JAM-C Induces Endothelial Cell Permeability Through Its Association and Regulation of {beta}3 Integrins

Xiaochun Li ; Milena Stankovic ; Boris P.-L. Lee ; Michel Aurrand-Lions ; Chris N. Hahn ; Ying Lu ; Beat A. Imhof ; Mathew Vadas ; and Jennifer Gamble *

From the Division of Human Immunology (X.L., M.S., C.N.H.), Hanson Institute, Institute of Medical & Veterinary Science, Adelaide, South Australia; the Department of Pathology (B.P.-L.L., B.A.I.), University of Geneva, Switzerland; UMR891 (M.A.-L.), INSERM, Centre de Recherche en Cancérologie de Marseille, Institut Paoli-Calmettes, France; and the Centenary Institute of Cancer Medicine and Cell Biology, Department of Medicine (Y.L., M.V., J.G.), University of Sydney, Newtown, NSW.

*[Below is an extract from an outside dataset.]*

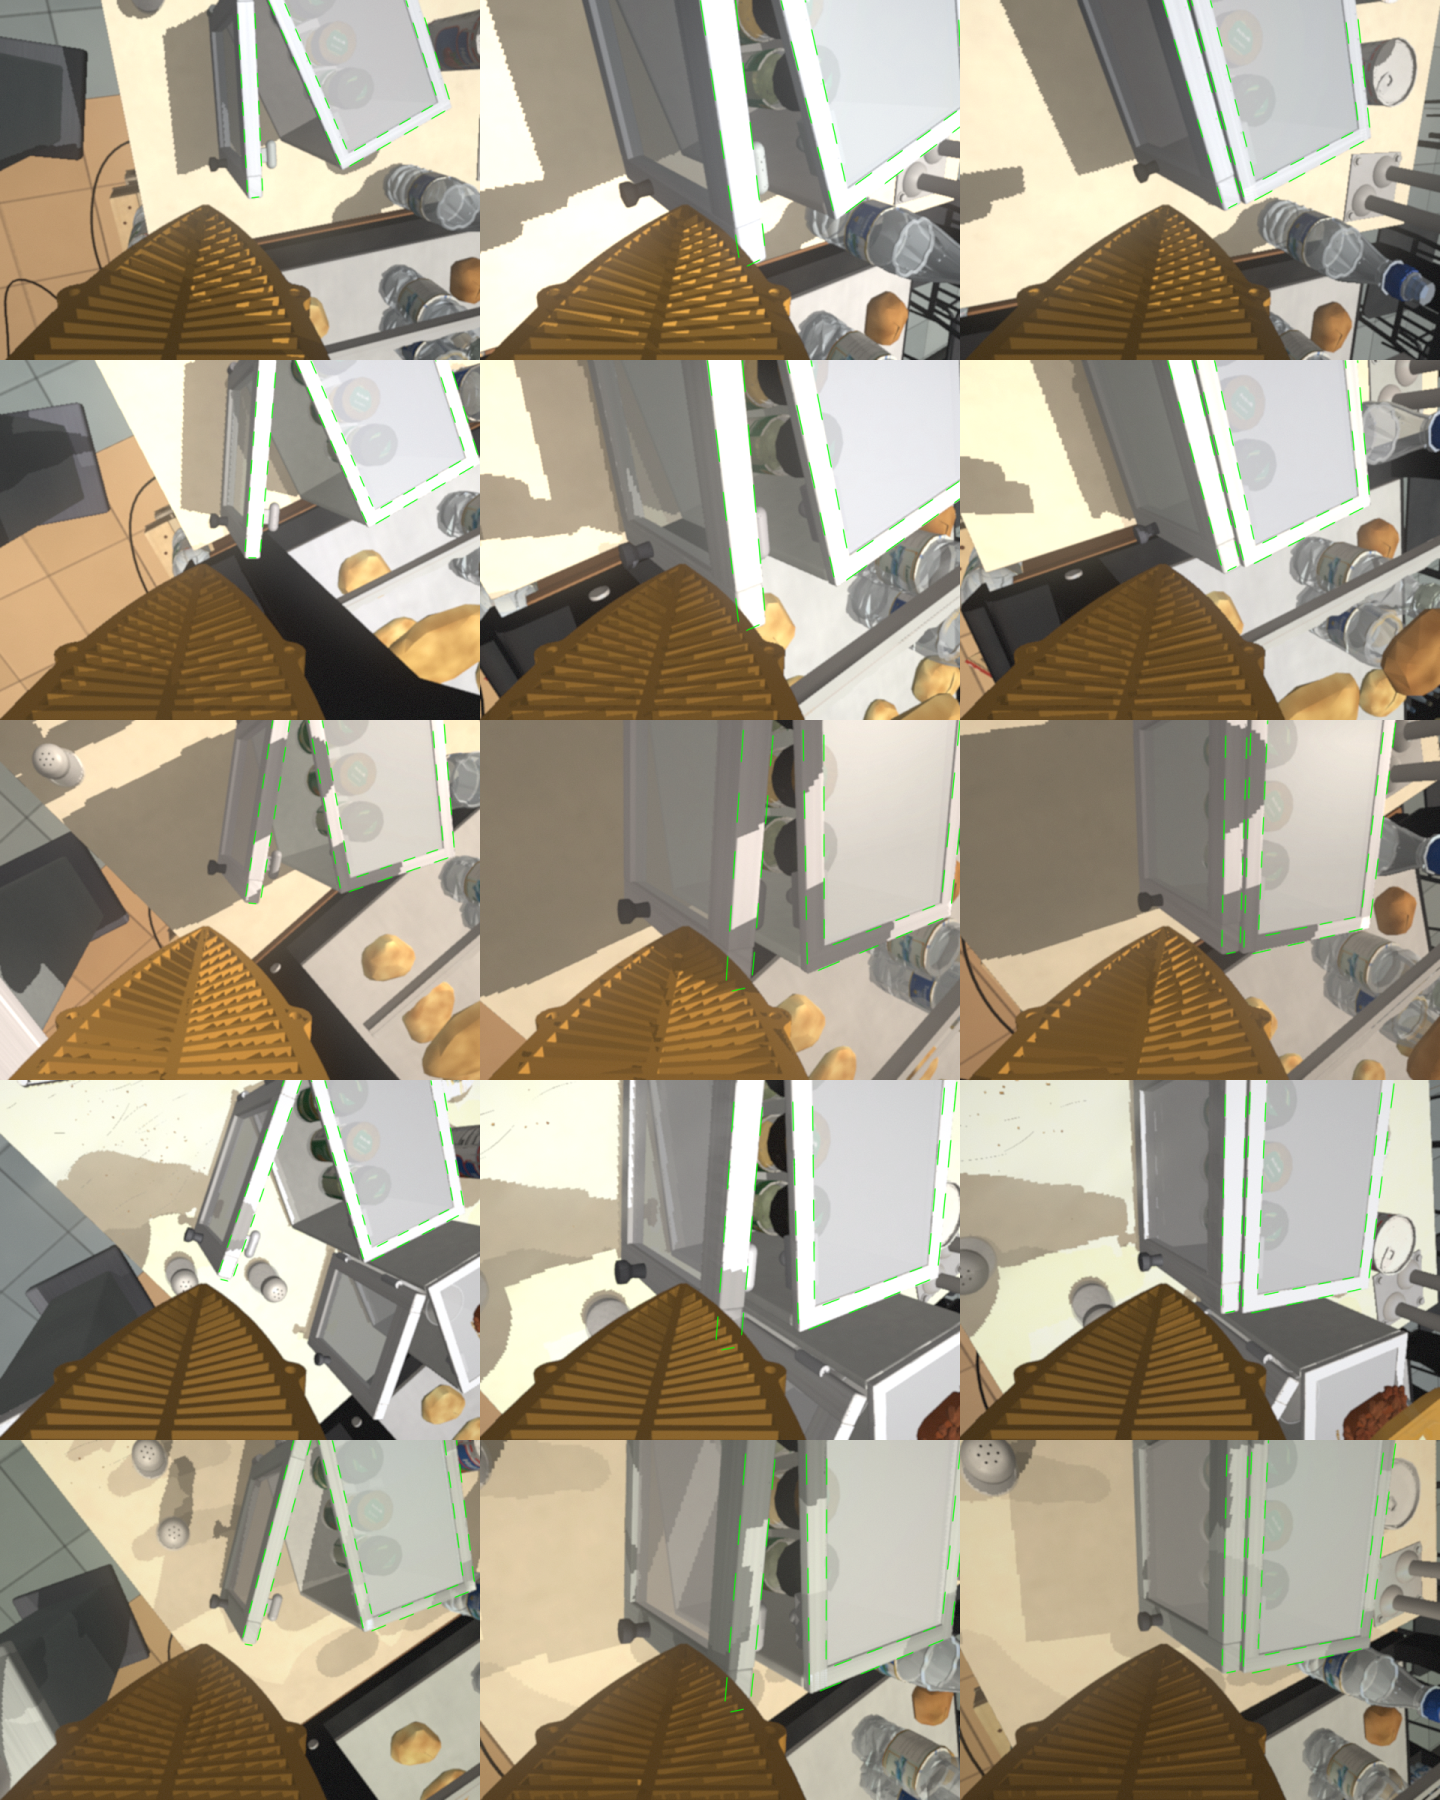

* To whom correspondence should be addressed. E-mail: j.gamble{at}centenary.org.au.

Objectives—The molecular mechanisms regulating vascular permeability are only now being elucidated. The junctional adhesion molecule (JAM) JAM-C has been linked to the induction of vascular permeability. We sought to understand the mechanism whereby JAM-C may disrupt junctional integrity in endothelial cells (ECs).

Methods and Results—We show here that JAM-C alters permeability through modulation of integrin activity. JAM-C overexpression results in an increase in JAM-C at junctions and an increase in permeability. Conversely, knockdown of JAM-C by siRNA results in a reduction in permeability. JAM-C associates with {alpha}v{beta}3 integrin and regulates its localization and activity. JAM-C also inhibits the activation state of the {beta}1 integrin although it does not associate with this integrin. These changes induced on the integrins are mediated through regulation of the small GTPase, Rap1b but not Rap1a. Thrombin, a powerful inductor of vascular leak, causes localization of JAM-C into the junctions, whereas angiopoietin-1, an inhibitor of permeability, prevents JAM-C translocation.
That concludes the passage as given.